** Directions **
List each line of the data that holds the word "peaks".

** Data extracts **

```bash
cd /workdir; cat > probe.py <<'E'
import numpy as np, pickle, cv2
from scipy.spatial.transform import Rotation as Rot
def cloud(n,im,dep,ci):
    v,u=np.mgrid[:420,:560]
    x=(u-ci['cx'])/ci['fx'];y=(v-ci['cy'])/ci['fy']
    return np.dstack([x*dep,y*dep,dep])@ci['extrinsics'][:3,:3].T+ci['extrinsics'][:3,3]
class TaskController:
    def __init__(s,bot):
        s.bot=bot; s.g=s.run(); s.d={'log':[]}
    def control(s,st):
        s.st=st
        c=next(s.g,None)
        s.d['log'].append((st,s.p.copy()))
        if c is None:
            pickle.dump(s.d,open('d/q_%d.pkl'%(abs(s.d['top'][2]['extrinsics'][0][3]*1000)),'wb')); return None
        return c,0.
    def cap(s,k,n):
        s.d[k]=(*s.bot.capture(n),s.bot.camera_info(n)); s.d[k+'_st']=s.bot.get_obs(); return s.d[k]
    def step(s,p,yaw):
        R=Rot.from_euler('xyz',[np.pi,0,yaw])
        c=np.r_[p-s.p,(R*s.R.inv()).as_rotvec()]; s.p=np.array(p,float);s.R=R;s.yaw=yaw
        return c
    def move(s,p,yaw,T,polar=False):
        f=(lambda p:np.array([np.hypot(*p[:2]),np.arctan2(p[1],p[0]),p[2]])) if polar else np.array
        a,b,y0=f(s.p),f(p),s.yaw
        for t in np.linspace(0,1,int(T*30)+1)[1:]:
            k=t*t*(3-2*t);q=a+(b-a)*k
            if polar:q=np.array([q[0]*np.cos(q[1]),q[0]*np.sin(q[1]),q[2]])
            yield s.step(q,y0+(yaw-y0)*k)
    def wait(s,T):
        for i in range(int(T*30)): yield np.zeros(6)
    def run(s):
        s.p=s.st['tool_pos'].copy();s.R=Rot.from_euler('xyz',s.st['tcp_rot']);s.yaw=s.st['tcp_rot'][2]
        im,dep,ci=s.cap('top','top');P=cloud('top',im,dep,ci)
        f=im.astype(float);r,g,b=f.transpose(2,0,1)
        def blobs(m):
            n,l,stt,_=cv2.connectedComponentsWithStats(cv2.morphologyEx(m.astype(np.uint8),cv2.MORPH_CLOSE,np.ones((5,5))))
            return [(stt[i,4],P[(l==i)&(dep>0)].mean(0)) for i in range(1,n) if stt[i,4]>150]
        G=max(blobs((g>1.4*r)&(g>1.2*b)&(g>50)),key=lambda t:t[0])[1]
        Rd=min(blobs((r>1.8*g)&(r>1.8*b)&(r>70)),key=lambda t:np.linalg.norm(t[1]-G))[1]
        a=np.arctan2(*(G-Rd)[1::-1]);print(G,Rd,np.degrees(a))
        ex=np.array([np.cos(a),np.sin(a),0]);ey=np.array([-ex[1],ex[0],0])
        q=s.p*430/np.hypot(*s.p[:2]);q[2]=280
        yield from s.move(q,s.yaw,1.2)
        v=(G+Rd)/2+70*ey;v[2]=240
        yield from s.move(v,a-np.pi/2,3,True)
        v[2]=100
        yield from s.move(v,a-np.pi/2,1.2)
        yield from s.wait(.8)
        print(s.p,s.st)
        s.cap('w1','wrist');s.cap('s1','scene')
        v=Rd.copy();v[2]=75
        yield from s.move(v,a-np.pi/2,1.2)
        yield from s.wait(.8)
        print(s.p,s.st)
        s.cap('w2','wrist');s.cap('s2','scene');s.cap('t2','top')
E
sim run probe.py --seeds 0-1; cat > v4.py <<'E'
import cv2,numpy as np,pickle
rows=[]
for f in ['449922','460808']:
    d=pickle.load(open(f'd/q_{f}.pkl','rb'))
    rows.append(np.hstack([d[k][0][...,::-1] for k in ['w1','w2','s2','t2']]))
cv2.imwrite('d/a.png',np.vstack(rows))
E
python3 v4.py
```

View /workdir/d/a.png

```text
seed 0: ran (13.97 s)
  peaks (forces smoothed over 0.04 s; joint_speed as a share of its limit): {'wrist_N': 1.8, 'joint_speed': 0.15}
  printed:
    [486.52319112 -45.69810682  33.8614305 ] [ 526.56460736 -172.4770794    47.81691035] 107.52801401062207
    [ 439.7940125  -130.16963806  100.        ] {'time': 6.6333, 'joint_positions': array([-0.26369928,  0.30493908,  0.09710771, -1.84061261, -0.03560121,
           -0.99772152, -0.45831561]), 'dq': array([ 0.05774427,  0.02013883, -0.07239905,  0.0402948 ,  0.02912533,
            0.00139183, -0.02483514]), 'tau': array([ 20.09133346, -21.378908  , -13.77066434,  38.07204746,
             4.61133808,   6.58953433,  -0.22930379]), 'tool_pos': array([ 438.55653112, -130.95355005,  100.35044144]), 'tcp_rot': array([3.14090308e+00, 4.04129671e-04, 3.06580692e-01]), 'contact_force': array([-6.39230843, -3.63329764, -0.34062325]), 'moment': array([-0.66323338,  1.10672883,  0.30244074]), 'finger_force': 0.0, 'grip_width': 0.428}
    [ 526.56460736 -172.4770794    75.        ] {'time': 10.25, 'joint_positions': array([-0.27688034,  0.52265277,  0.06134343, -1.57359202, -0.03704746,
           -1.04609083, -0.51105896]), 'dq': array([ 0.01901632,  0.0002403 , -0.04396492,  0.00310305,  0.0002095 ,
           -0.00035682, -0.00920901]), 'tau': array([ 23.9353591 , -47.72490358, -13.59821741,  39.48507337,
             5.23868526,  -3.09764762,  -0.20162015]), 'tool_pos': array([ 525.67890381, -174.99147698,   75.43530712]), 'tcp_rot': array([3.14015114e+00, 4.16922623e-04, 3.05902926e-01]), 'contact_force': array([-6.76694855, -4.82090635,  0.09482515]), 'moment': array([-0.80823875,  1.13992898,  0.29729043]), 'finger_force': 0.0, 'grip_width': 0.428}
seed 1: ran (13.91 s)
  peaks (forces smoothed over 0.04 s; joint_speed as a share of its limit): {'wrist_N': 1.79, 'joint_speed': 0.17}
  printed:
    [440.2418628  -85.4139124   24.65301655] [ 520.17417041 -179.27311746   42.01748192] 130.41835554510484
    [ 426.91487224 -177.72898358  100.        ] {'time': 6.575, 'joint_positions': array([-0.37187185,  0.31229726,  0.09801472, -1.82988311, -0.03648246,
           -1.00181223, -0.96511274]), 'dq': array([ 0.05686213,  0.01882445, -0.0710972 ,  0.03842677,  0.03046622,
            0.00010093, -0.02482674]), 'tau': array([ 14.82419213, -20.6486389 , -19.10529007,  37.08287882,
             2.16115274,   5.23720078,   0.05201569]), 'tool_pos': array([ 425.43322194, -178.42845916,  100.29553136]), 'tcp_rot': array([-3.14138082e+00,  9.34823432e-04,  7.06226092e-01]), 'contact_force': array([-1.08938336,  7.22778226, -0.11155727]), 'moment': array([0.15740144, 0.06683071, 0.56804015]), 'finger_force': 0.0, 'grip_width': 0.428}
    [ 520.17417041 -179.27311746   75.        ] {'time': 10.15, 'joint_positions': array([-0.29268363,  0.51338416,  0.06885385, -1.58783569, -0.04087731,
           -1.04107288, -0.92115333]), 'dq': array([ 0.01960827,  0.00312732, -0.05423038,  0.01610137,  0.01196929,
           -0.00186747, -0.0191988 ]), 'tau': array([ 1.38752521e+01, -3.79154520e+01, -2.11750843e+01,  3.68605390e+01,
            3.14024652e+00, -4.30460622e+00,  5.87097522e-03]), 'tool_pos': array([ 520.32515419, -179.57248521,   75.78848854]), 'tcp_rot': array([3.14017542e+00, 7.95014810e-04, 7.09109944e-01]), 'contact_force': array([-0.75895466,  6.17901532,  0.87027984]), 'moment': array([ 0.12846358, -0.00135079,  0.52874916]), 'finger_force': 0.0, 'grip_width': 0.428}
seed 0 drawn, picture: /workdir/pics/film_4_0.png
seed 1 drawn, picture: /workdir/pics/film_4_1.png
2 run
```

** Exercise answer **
  peaks (forces smoothed over 0.04 s; joint_speed as a share of its limit): {'wrist_N': 1.8, 'joint_speed': 0.15}
  peaks (forces smoothed over 0.04 s; joint_speed as a share of its limit): {'wrist_N': 1.79, 'joint_speed': 0.17}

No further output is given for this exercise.